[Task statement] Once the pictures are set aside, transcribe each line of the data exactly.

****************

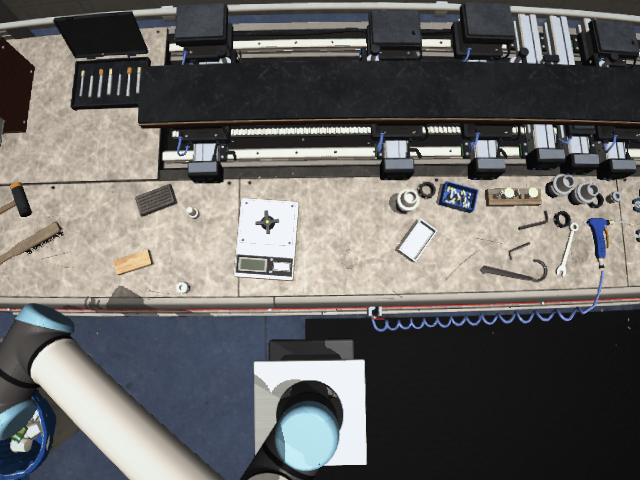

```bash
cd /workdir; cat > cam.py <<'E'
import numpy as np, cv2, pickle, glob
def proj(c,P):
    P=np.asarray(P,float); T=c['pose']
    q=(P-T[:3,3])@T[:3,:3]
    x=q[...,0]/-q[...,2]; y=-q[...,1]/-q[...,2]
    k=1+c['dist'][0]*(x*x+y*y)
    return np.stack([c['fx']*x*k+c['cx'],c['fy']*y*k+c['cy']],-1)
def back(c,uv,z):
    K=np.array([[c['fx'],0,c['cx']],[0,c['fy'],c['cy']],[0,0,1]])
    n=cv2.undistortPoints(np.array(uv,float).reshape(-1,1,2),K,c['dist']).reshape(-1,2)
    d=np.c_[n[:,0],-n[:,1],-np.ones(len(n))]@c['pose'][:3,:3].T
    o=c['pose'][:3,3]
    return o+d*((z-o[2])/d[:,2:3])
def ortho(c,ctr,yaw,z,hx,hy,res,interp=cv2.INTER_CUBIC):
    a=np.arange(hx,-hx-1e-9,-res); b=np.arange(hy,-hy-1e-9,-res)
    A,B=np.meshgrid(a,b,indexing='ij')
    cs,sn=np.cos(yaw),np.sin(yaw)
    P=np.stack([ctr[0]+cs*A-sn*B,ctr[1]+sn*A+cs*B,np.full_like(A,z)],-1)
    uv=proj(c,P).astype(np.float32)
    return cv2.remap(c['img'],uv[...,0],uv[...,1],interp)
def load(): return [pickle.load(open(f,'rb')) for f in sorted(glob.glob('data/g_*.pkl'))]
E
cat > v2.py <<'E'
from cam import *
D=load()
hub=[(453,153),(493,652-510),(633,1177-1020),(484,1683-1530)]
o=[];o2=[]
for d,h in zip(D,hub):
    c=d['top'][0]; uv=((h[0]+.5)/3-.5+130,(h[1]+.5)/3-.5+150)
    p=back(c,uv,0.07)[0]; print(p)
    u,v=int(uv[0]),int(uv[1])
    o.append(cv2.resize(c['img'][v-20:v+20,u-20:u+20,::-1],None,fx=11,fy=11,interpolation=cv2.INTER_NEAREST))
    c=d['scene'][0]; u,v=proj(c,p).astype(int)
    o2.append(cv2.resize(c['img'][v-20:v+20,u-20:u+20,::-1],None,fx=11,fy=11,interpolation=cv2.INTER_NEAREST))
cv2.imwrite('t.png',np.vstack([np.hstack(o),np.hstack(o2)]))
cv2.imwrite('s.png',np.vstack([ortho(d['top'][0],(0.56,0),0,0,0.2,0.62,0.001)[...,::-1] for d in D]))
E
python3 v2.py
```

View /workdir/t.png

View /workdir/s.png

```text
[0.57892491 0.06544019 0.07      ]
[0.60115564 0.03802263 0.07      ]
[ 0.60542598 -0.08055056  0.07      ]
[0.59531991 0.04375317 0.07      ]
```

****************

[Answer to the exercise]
```bash
cd /workdir; cat > cam.py <<'E'
import numpy as np, cv2, pickle, glob
def proj(c,P):
    P=np.asarray(P,float); T=c['pose']
    q=(P-T[:3,3])@T[:3,:3]
    x=q[...,0]/-q[...,2]; y=-q[...,1]/-q[...,2]
    k=1+c['dist'][0]*(x*x+y*y)
    return np.stack([c['fx']*x*k+c['cx'],c['fy']*y*k+c['cy']],-1)
def back(c,uv,z):
    K=np.array([[c['fx'],0,c['cx']],[0,c['fy'],c['cy']],[0,0,1]])
    n=cv2.undistortPoints(np.array(uv,float).reshape(-1,1,2),K,c['dist']).reshape(-1,2)
    d=np.c_[n[:,0],-n[:,1],-np.ones(len(n))]@c['pose'][:3,:3].T
    o=c['pose'][:3,3]
    return o+d*((z-o[2])/d[:,2:3])
def ortho(c,ctr,yaw,z,hx,hy,res,interp=cv2.INTER_CUBIC):
    a=np.arange(hx,-hx-1e-9,-res); b=np.arange(hy,-hy-1e-9,-res)
    A,B=np.meshgrid(a,b,indexing='ij')
    cs,sn=np.cos(yaw),np.sin(yaw)
    P=np.stack([ctr[0]+cs*A-sn*B,ctr[1]+sn*A+cs*B,np.full_like(A,z)],-1)
    uv=proj(c,P).astype(np.float32)
    return cv2.remap(c['img'],uv[...,0],uv[...,1],interp)
def load(): return [pickle.load(open(f,'rb')) for f in sorted(glob.glob('data/g_*.pkl'))]
E
cat > v2.py <<'E'
from cam import *
D=load()
hub=[(453,153),(493,652-510),(633,1177-1020),(484,1683-1530)]
o=[];o2=[]
for d,h in zip(D,hub):
    c=d['top'][0]; uv=((h[0]+.5)/3-.5+130,(h[1]+.5)/3-.5+150)
    p=back(c,uv,0.07)[0]; print(p)
    u,v=int(uv[0]),int(uv[1])
    o.append(cv2.resize(c['img'][v-20:v+20,u-20:u+20,::-1],None,fx=11,fy=11,interpolation=cv2.INTER_NEAREST))
    c=d['scene'][0]; u,v=proj(c,p).astype(int)
    o2.append(cv2.resize(c['img'][v-20:v+20,u-20:u+20,::-1],None,fx=11,fy=11,interpolation=cv2.INTER_NEAREST))
cv2.imwrite('t.png',np.vstack([np.hstack(o),np.hstack(o2)]))
cv2.imwrite('s.png',np.vstack([ortho(d['top'][0],(0.56,0),0,0,0.2,0.62,0.001)[...,::-1] for d in D]))
E
python3 v2.py
```

View /workdir/t.png

View /workdir/s.png

```text
[0.57892491 0.06544019 0.07      ]
[0.60115564 0.03802263 0.07      ]
[ 0.60542598 -0.08055056  0.07      ]
[0.59531991 0.04375317 0.07      ]
```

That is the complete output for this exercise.